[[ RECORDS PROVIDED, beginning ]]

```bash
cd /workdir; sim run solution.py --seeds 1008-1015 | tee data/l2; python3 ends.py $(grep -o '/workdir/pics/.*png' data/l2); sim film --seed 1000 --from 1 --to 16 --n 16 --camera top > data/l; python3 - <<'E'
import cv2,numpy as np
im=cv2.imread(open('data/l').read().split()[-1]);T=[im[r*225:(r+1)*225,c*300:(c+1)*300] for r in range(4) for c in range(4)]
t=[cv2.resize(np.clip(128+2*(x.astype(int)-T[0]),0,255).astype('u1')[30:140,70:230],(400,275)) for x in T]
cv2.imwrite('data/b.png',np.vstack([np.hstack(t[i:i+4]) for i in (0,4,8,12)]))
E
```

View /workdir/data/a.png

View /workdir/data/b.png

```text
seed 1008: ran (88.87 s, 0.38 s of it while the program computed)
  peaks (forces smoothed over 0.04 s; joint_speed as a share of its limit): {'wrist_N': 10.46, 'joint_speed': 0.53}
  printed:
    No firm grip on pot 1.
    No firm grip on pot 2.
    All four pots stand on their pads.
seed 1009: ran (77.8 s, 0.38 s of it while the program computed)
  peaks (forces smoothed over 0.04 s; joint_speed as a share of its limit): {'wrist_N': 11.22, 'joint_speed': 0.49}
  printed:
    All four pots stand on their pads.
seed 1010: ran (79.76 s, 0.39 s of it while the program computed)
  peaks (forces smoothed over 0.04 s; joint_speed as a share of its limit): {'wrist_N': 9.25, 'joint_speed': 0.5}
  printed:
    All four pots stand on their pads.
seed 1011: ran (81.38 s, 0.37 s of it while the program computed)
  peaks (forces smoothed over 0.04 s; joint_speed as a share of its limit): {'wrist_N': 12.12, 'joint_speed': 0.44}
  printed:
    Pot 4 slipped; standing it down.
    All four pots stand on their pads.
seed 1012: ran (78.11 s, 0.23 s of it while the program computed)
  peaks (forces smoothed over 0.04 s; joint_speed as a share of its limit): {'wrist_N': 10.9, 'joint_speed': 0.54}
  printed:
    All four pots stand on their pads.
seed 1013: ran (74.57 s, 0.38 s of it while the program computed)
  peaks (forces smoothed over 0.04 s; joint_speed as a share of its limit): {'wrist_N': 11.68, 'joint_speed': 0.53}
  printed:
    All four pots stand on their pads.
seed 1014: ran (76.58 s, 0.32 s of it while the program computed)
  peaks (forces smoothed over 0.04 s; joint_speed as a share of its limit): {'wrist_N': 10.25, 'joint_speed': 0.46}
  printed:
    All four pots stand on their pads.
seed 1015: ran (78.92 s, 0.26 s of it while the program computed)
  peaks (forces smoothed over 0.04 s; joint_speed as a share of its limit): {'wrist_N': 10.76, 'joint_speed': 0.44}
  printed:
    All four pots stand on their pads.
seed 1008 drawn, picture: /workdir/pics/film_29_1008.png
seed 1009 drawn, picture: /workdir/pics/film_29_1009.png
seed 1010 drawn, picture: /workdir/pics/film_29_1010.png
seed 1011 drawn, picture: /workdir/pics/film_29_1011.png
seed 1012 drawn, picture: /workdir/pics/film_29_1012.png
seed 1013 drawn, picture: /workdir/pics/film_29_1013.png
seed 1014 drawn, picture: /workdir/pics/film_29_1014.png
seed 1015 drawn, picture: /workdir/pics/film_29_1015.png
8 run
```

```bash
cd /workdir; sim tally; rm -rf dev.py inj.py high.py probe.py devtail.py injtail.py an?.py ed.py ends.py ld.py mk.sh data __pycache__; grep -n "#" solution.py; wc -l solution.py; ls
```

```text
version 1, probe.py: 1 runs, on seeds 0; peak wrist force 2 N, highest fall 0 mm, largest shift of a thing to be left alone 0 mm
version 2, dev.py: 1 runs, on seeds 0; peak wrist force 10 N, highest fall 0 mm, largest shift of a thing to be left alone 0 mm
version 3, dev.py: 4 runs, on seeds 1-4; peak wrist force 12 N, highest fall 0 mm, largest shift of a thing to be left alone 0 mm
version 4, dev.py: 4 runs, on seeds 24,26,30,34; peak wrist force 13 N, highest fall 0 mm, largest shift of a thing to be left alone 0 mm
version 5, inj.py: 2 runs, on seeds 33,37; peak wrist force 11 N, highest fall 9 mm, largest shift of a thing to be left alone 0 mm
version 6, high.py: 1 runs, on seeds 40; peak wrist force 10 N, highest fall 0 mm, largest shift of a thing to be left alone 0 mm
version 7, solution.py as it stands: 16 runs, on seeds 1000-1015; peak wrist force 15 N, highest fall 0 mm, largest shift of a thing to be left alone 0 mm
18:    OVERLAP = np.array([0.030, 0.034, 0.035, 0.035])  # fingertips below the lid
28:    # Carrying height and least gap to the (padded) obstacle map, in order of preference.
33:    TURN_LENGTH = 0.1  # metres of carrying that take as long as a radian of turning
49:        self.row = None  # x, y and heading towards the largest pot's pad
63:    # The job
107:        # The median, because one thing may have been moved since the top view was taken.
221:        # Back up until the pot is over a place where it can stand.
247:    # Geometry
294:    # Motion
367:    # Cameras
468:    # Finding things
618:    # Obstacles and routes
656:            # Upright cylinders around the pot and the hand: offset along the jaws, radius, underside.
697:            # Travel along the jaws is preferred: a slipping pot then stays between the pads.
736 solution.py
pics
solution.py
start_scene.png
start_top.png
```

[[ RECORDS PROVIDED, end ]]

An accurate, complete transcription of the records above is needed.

```bash
cd /workdir; sim run solution.py --seeds 1008-1015 | tee data/l2; python3 ends.py $(grep -o '/workdir/pics/.*png' data/l2); sim film --seed 1000 --from 1 --to 16 --n 16 --camera top > data/l; python3 - <<'E'
import cv2,numpy as np
im=cv2.imread(open('data/l').read().split()[-1]);T=[im[r*225:(r+1)*225,c*300:(c+1)*300] for r in range(4) for c in range(4)]
t=[cv2.resize(np.clip(128+2*(x.astype(int)-T[0]),0,255).astype('u1')[30:140,70:230],(400,275)) for x in T]
cv2.imwrite('data/b.png',np.vstack([np.hstack(t[i:i+4]) for i in (0,4,8,12)]))
E
```

View /workdir/data/a.png

View /workdir/data/b.png

```text
seed 1008: ran (88.87 s, 0.38 s of it while the program computed)
  peaks (forces smoothed over 0.04 s; joint_speed as a share of its limit): {'wrist_N': 10.46, 'joint_speed': 0.53}
  printed:
    No firm grip on pot 1.
    No firm grip on pot 2.
    All four pots stand on their pads.
seed 1009: ran (77.8 s, 0.38 s of it while the program computed)
  peaks (forces smoothed over 0.04 s; joint_speed as a share of its limit): {'wrist_N': 11.22, 'joint_speed': 0.49}
  printed:
    All four pots stand on their pads.
seed 1010: ran (79.76 s, 0.39 s of it while the program computed)
  peaks (forces smoothed over 0.04 s; joint_speed as a share of its limit): {'wrist_N': 9.25, 'joint_speed': 0.5}
  printed:
    All four pots stand on their pads.
seed 1011: ran (81.38 s, 0.37 s of it while the program computed)
  peaks (forces smoothed over 0.04 s; joint_speed as a share of its limit): {'wrist_N': 12.12, 'joint_speed': 0.44}
  printed:
    Pot 4 slipped; standing it down.
    All four pots stand on their pads.
seed 1012: ran (78.11 s, 0.23 s of it while the program computed)
  peaks (forces smoothed over 0.04 s; joint_speed as a share of its limit): {'wrist_N': 10.9, 'joint_speed': 0.54}
  printed:
    All four pots stand on their pads.
seed 1013: ran (74.57 s, 0.38 s of it while the program computed)
  peaks (forces smoothed over 0.04 s; joint_speed as a share of its limit): {'wrist_N': 11.68, 'joint_speed': 0.53}
  printed:
    All four pots stand on their pads.
seed 1014: ran (76.58 s, 0.32 s of it while the program computed)
  peaks (forces smoothed over 0.04 s; joint_speed as a share of its limit): {'wrist_N': 10.25, 'joint_speed': 0.46}
  printed:
    All four pots stand on their pads.
seed 1015: ran (78.92 s, 0.26 s of it while the program computed)
  peaks (forces smoothed over 0.04 s; joint_speed as a share of its limit): {'wrist_N': 10.76, 'joint_speed': 0.44}
  printed:
    All four pots stand on their pads.
seed 1008 drawn, picture: /workdir/pics/film_29_1008.png
seed 1009 drawn, picture: /workdir/pics/film_29_1009.png
seed 1010 drawn, picture: /workdir/pics/film_29_1010.png
seed 1011 drawn, picture: /workdir/pics/film_29_1011.png
seed 1012 drawn, picture: /workdir/pics/film_29_1012.png
seed 1013 drawn, picture: /workdir/pics/film_29_1013.png
seed 1014 drawn, picture: /workdir/pics/film_29_1014.png
seed 1015 drawn, picture: /workdir/pics/film_29_1015.png
8 run
```

```bash
cd /workdir; sim tally; rm -rf dev.py inj.py high.py probe.py devtail.py injtail.py an?.py ed.py ends.py ld.py mk.sh data __pycache__; grep -n "#" solution.py; wc -l solution.py; ls
```

```text
version 1, probe.py: 1 runs, on seeds 0; peak wrist force 2 N, highest fall 0 mm, largest shift of a thing to be left alone 0 mm
version 2, dev.py: 1 runs, on seeds 0; peak wrist force 10 N, highest fall 0 mm, largest shift of a thing to be left alone 0 mm
version 3, dev.py: 4 runs, on seeds 1-4; peak wrist force 12 N, highest fall 0 mm, largest shift of a thing to be left alone 0 mm
version 4, dev.py: 4 runs, on seeds 24,26,30,34; peak wrist force 13 N, highest fall 0 mm, largest shift of a thing to be left alone 0 mm
version 5, inj.py: 2 runs, on seeds 33,37; peak wrist force 11 N, highest fall 9 mm, largest shift of a thing to be left alone 0 mm
version 6, high.py: 1 runs, on seeds 40; peak wrist force 10 N, highest fall 0 mm, largest shift of a thing to be left alone 0 mm
version 7, solution.py as it stands: 16 runs, on seeds 1000-1015; peak wrist force 15 N, highest fall 0 mm, largest shift of a thing to be left alone 0 mm
18:    OVERLAP = np.array([0.030, 0.034, 0.035, 0.035])  # fingertips below the lid
28:    # Carrying height and least gap to the (padded) obstacle map, in order of preference.
33:    TURN_LENGTH = 0.1  # metres of carrying that take as long as a radian of turning
49:        self.row = None  # x, y and heading towards the largest pot's pad
63:    # The job
107:        # The median, because one thing may have been moved since the top view was taken.
221:        # Back up until the pot is over a place where it can stand.
247:    # Geometry
294:    # Motion
367:    # Cameras
468:    # Finding things
618:    # Obstacles and routes
656:            # Upright cylinders around the pot and the hand: offset along the jaws, radius, underside.
697:            # Travel along the jaws is preferred: a slipping pot then stays between the pads.
736 solution.py
pics
solution.py
start_scene.png
start_top.png
```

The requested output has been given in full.